Ever feel tiny? Like everyone and everything else in the world is, by comparison, huge and powerful and towering and you can’t begin to compare, let alone compete? Have you let yourself be measured in comparison with anyone or anything else? Yeah, me too.
But isn’t it worthwhile to break out of that miniscule self-containment somehow? Isn’t the most valid measure of my worth found more truly in what I do as my best self, in what I become over time by growing into a finer and grander version of me? What you see is what you get–for now. And then I plan on continuing my progress as well as I can manage, for as long as I live. That’s all I can promise. With one little [ahem] caveat: I know that the best defense against seeing myself as inadequate to any task is the blessed ignorance of my true inadequacy. So I promise as a small [ahem] part of the larger issue that I will do my best to forget that there is such a thing as the improbable, let alone the impossible, and just get on with living my life, however insignificant it may seem likely to be. [Come on along.]
Category Archives: Aging
I’m No Coward
Would that I had the blithe wit and urbane persona of a Noël Coward, but alas, I operate on a lower and more plebeian plane. And for those who are keeping score, yes, I am a big chicken, if that’s what you were reading in today’s title. Still and all, I think of myself as being less than hideously fearful when it comes to self-exposure as an artist.

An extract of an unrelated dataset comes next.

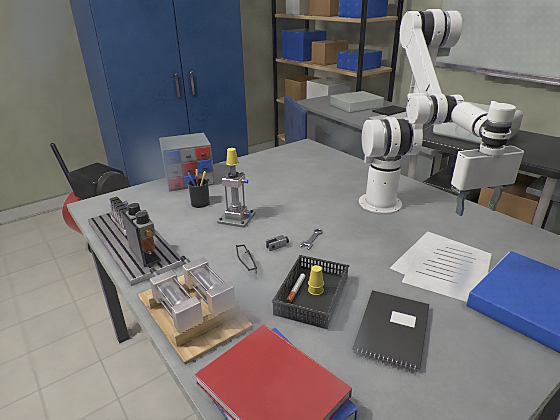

Though the upshot of all this may be that my audiences become unwitting consumers of drivel and bilge at least part of the time, I also remind myself that there is some credible evidence, historically speaking, that the greatest masters of the many forms of art are represented in the present age only by those portions of their respective oeuvres that they or others chose to retain. Long have I wished that I might gain access to, if you will, the Rubbish Bins of the Old Masters to see something more accurately representing the whole of the bodies of work that led to the known and treasured glories. So here I am, letting all and sundry look into the underwear drawer of my art closet, so to speak. After all, I think that I’m merely admitting to what my betters may have left to the imagination.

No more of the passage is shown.